Gas leaks resulted in an explosion causing two buildings in East Harlem, NYC to collapse on March 12, 2014. Eight deaths and a substantial destruction of property catch the public attention this week, suggesting an even larger long smoldering issue of inadequate investment in the infrastructure we build our lives on and take for granted.
One hundred years ago America was not an urban nation. The industrial age was moving the country from agrarian to urban. Rail beds were laid. Water systems were built. Roads were paved. Bridges built. Pipes were laid to carry gas, oil and electric power. Telegraph lines morphed to telephone lines. Rail morphed to underground subways as the population centers grew more dense. Private capital initiated much of this early infrastructure. Government or quasi-governmental authorities took over responsibility for expansion and operations of much of this infrastructure so critical to the lives of 21st century Americans. But operating costs aren’t enough to preserve, maintain, renovate or renew these critically important physical systems that support our lives.
How much would it cost to replace these assets? A generally accepted “rule of thumb” is that about 1% to 3% of the “asset replacement value” should be spent each year to maintain that asset, separate from the capital investment required to make substantial improvements. The USA owns infrastructure worth an estimated $342.9 trillion. This is excluding infrastructure owned by cities, counties, states or quasi governmental organizations in the USA. Is the USA spending 1% or $3.4 trillion on maintaining this infrastructure each year?
Of the total $862 billion in the 2008 American Recovery and Reinvestment Act stimulus package, the amount allocated to federal government purchases was $7.9 billion in 2009 and $10.1 in the first half of 2010 according to the US Bureau of Economic Analysis. The portion allocated to infrastructure (gross investment) at the federal level was $0.9 billion in 2009 and $1.5 billion in the first two quarters of 2010. Assuming the same level of infrastructure funding at the federal level for 2010 would be only $0.03 trillion. Even if that were all dedicated to maintaining existing infrastructure it is barely a drop in the bucket for what is needed to maintain our infrastructure, $3 trillion dollars short. A century of no maintenance. Is it any wonder our buildings are exploding, our water supplies turn dangerously polluted, our bridges are collapsing? We are not even maintaining what we built, let alone building the power grid and the digital communications systems we will need to compete in the 21st century.

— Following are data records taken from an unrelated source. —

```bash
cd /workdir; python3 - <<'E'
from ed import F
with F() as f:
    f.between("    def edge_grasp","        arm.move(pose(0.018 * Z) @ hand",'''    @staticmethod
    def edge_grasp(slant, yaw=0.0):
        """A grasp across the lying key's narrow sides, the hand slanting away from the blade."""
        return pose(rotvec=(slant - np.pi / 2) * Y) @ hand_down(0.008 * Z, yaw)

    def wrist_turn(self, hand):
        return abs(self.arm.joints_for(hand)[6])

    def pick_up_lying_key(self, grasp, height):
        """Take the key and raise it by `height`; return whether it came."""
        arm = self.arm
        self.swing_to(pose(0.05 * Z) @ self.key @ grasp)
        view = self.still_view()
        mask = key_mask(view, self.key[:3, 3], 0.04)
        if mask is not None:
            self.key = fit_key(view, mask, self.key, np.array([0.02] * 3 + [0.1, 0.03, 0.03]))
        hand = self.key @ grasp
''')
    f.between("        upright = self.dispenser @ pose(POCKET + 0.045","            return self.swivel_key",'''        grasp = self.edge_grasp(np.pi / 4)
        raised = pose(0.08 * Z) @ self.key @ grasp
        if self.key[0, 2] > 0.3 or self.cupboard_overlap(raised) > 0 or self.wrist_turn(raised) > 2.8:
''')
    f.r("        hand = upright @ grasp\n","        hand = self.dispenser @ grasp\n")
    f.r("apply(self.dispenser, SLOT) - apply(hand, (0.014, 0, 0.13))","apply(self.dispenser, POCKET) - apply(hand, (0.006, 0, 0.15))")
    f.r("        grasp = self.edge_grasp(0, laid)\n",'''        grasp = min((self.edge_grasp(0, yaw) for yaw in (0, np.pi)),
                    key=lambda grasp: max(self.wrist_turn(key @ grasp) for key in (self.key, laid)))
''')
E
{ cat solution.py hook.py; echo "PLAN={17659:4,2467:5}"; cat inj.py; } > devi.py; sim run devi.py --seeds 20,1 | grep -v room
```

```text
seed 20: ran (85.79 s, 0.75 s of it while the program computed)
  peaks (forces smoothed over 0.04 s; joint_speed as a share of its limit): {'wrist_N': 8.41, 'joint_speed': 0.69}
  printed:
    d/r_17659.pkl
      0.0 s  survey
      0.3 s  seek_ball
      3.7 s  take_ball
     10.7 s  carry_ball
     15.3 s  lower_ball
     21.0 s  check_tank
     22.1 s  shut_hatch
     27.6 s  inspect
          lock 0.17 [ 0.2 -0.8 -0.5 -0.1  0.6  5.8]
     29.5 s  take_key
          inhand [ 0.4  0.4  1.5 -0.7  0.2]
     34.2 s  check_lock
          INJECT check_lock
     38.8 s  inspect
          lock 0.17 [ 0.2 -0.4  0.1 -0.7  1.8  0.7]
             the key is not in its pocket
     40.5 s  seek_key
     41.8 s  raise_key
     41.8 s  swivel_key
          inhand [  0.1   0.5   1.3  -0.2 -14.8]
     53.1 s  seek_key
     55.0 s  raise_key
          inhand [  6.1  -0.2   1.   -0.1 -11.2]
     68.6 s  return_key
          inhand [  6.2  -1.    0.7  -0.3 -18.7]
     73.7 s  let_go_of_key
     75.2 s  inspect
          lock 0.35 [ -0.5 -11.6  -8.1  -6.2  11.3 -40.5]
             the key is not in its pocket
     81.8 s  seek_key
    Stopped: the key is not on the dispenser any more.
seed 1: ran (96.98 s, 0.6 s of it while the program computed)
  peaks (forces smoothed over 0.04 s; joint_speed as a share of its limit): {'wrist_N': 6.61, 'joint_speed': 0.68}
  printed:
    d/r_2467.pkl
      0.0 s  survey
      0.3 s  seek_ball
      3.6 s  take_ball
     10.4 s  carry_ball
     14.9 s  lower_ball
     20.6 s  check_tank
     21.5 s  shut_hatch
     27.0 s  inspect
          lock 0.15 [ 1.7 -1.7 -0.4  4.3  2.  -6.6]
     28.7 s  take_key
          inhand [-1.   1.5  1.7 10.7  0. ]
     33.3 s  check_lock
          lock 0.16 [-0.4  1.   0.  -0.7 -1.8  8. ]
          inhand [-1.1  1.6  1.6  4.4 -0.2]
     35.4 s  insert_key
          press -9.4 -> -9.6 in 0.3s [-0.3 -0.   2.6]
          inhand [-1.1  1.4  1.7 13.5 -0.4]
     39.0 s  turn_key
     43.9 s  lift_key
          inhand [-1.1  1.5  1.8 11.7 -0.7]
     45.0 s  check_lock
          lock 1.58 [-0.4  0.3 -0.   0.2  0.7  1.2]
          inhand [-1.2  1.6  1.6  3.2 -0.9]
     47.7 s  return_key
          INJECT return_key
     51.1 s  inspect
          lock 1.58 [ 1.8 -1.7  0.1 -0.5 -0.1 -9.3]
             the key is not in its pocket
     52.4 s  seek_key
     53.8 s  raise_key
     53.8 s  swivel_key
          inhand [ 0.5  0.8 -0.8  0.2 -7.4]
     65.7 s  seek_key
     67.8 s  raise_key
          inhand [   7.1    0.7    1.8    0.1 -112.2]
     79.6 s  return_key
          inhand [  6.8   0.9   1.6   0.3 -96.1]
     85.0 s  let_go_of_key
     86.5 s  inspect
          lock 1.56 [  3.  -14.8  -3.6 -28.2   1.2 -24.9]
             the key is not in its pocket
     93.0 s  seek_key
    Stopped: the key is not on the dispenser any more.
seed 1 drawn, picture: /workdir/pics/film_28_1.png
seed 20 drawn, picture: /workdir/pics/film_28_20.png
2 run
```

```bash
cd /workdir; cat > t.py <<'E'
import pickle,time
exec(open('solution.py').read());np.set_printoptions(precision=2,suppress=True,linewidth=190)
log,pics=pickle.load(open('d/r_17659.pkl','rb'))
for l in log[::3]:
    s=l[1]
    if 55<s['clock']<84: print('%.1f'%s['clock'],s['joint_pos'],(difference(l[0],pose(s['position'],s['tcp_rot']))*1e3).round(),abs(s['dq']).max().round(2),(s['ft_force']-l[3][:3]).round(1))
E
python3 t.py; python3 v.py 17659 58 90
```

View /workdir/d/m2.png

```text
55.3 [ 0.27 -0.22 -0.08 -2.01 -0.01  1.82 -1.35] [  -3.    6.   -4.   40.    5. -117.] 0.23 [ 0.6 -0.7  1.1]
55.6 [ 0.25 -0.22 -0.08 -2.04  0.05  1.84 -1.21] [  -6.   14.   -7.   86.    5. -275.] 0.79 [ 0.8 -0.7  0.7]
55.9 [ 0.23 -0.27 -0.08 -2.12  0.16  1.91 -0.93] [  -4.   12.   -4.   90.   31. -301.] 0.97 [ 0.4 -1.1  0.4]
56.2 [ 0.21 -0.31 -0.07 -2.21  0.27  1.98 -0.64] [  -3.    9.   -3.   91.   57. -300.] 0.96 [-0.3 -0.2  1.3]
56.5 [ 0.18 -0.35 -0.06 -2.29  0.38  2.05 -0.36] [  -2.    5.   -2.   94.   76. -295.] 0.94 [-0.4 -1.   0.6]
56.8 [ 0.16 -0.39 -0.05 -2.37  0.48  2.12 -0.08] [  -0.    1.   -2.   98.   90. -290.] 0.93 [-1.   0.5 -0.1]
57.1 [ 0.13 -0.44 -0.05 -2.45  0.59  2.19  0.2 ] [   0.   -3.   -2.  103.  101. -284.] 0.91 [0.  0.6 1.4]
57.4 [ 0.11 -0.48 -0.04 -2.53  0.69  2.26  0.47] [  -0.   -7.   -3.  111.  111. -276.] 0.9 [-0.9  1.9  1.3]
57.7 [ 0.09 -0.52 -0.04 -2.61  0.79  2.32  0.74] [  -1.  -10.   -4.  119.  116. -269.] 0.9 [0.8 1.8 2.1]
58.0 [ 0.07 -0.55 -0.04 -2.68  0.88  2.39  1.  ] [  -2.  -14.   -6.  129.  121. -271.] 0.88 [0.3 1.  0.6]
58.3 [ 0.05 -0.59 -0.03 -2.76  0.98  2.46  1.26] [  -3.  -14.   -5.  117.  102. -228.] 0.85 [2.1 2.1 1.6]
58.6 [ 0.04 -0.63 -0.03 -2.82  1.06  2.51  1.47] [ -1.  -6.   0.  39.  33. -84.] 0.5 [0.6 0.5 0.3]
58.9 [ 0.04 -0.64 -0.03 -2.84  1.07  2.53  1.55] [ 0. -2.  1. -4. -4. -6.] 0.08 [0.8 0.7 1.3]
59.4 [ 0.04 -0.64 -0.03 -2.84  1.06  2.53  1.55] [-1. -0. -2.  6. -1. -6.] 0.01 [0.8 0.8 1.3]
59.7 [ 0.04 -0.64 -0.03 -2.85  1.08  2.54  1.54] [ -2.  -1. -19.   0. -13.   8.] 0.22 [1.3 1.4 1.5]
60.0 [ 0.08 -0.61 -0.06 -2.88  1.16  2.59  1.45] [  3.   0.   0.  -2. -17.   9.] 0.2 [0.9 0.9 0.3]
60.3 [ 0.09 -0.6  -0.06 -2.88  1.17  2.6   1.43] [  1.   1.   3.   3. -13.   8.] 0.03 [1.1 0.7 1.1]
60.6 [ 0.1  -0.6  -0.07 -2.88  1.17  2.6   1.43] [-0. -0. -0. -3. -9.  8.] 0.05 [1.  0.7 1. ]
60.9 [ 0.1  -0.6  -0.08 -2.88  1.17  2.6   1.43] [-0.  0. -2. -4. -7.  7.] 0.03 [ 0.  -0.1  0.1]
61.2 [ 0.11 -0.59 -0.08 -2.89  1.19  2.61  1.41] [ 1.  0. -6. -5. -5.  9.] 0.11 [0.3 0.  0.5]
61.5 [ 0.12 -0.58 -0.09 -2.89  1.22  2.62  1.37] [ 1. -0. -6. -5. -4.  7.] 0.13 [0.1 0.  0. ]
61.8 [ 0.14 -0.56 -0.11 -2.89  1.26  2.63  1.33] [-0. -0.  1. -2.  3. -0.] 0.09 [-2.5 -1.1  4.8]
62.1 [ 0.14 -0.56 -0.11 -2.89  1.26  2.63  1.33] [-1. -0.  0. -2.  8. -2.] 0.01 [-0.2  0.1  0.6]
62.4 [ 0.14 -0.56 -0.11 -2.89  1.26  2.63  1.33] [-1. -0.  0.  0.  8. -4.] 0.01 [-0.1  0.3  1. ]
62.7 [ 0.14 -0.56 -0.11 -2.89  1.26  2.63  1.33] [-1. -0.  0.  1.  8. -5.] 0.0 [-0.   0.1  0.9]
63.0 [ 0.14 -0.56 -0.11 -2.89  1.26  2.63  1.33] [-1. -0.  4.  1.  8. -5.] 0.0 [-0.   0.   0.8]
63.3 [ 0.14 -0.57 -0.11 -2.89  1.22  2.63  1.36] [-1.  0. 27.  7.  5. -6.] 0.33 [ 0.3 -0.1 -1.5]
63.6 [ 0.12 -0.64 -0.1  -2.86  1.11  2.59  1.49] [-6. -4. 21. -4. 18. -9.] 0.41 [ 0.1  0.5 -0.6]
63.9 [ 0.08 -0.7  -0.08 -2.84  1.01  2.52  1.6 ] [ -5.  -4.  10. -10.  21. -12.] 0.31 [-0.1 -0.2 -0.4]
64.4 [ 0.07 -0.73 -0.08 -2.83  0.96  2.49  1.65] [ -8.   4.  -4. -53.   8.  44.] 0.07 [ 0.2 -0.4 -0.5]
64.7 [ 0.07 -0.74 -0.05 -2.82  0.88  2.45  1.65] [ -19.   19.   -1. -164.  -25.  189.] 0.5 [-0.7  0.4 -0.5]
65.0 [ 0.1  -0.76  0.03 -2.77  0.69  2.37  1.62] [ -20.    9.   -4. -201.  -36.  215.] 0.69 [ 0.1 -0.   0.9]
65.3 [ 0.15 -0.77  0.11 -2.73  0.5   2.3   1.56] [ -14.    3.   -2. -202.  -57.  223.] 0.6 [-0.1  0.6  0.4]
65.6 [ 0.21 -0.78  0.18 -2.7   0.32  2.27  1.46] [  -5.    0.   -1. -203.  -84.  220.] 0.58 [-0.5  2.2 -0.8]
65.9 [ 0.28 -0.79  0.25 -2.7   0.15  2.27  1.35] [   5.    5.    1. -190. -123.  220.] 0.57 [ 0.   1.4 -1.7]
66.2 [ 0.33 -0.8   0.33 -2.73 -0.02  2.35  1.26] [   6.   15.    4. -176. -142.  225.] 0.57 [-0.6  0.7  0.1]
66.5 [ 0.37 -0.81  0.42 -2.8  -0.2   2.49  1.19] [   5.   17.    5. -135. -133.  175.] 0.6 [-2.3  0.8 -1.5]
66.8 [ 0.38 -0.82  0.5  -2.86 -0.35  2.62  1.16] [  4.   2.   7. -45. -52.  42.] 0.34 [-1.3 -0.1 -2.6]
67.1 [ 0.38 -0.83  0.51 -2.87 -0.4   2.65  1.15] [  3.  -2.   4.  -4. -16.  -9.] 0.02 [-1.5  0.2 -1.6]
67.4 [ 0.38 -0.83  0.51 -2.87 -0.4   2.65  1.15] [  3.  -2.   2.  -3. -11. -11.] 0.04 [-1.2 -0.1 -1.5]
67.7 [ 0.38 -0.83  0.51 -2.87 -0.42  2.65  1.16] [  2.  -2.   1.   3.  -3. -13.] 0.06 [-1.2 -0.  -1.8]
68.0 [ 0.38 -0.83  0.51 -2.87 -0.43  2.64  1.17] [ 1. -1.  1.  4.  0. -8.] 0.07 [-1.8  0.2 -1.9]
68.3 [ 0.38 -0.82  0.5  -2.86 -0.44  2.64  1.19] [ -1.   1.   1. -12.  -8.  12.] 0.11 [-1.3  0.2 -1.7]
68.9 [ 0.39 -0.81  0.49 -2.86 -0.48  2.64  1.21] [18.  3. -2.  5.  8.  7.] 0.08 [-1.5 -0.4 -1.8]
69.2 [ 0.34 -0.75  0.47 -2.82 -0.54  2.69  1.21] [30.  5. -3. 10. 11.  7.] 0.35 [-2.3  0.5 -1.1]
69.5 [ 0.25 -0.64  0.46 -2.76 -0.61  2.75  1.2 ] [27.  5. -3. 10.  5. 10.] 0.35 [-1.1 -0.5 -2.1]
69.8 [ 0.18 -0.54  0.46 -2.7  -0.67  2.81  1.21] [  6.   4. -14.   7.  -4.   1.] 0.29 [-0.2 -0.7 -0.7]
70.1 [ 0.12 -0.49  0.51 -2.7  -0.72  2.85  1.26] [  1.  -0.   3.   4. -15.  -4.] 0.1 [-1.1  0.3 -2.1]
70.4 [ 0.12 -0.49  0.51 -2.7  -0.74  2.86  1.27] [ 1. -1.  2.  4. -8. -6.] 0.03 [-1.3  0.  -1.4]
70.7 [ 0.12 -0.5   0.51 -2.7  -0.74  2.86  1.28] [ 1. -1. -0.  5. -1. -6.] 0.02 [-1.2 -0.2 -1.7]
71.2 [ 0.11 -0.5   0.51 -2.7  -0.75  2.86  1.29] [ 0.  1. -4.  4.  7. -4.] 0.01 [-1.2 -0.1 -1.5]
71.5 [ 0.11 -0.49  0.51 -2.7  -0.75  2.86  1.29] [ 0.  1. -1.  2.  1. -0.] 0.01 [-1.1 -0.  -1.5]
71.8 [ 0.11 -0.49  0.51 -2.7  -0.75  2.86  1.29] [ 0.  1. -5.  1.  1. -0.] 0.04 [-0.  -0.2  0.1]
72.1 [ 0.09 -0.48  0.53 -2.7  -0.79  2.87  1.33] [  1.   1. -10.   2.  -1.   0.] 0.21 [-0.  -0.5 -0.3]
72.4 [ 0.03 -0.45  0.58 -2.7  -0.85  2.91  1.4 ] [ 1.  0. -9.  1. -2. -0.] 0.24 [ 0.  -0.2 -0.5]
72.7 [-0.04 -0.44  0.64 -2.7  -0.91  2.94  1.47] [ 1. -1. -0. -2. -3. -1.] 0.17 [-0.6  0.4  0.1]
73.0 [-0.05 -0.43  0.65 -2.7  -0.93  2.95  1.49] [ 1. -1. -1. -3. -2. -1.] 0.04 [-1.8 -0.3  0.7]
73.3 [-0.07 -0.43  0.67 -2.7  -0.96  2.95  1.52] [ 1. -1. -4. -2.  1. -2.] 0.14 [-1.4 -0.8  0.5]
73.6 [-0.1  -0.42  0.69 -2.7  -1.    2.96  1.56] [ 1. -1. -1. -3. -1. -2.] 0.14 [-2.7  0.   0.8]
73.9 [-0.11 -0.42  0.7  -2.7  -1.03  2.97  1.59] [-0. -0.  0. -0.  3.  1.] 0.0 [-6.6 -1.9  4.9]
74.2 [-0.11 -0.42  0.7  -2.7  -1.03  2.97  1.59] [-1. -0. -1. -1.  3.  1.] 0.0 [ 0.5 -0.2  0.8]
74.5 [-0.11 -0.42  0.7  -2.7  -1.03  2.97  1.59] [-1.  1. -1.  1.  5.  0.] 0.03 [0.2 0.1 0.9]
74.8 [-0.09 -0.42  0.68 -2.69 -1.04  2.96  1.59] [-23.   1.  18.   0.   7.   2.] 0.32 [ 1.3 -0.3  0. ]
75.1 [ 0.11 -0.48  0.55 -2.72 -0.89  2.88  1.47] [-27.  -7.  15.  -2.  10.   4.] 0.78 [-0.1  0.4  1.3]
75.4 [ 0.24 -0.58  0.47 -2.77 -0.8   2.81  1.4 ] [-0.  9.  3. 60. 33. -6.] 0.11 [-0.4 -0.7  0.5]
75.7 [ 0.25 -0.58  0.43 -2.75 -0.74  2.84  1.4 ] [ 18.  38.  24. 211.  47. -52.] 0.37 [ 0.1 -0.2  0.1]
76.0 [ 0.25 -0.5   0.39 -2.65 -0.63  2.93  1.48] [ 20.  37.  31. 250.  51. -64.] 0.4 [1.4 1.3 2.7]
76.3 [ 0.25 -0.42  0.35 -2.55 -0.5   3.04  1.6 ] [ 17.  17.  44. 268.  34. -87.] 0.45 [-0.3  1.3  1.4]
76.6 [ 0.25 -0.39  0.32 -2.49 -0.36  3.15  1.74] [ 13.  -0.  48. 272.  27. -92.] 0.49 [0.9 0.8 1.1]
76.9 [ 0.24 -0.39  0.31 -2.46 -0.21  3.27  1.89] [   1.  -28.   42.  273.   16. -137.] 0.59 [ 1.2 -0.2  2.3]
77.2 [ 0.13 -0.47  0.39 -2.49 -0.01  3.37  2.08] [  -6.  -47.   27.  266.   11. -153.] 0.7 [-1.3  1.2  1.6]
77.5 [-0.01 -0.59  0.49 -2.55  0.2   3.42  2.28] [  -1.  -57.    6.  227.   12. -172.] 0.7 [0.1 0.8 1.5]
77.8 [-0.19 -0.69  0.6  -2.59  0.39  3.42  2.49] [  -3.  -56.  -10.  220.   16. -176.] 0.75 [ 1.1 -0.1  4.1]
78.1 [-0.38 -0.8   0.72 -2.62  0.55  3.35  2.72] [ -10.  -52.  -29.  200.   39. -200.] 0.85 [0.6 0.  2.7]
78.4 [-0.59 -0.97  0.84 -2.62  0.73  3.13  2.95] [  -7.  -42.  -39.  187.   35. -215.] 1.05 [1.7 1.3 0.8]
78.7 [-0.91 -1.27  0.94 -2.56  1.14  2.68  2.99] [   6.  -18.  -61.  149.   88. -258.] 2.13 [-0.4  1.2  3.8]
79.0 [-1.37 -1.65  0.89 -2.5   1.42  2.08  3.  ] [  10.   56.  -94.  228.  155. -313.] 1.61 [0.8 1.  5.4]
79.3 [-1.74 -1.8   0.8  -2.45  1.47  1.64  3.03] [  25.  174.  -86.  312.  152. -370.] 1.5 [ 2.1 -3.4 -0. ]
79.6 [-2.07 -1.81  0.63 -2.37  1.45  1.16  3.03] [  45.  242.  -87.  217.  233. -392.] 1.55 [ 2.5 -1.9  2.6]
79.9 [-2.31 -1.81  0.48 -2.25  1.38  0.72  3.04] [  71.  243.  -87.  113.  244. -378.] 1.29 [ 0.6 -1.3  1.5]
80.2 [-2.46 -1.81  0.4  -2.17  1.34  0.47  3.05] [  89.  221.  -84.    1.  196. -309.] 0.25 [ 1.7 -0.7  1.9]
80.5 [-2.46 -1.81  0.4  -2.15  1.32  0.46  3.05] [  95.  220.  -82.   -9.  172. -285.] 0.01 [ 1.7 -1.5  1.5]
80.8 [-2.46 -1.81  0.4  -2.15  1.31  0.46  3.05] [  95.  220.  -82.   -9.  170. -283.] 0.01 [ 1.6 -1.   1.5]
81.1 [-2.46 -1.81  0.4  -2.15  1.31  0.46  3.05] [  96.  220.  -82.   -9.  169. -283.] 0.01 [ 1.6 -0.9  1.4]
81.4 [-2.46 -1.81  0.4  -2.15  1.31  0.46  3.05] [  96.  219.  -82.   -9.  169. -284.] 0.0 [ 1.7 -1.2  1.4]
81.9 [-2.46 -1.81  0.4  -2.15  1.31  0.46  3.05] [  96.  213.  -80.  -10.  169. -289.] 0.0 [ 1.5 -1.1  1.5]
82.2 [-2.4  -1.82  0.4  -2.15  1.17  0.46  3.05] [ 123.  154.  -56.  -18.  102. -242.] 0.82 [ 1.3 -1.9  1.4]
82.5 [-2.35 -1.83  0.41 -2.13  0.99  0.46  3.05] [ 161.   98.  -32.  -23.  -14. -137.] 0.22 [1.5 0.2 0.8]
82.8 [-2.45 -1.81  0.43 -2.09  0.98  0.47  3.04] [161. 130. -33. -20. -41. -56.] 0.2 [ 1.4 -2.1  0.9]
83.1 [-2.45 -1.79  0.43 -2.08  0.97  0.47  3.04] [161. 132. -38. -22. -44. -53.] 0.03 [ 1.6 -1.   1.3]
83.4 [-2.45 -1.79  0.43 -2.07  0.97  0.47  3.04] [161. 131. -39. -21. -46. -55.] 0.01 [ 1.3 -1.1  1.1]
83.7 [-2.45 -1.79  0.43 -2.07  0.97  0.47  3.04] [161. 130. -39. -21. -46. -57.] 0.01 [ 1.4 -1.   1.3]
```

We are so far from spending what we need to keep ourselves safe. Yet when we talk about spending money for infrastructure it is almost always in the context of providing jobs to stimulate the economy…. as if the expenses to generate jobs would not be needed if the economy would get back to normal. Hey. What would happen if the economy never got back to normal because we let the infrastructure that supported us over the last 100 years deteriorate beyond redemption, instead of maintaining it and adding new infrastructure for the future?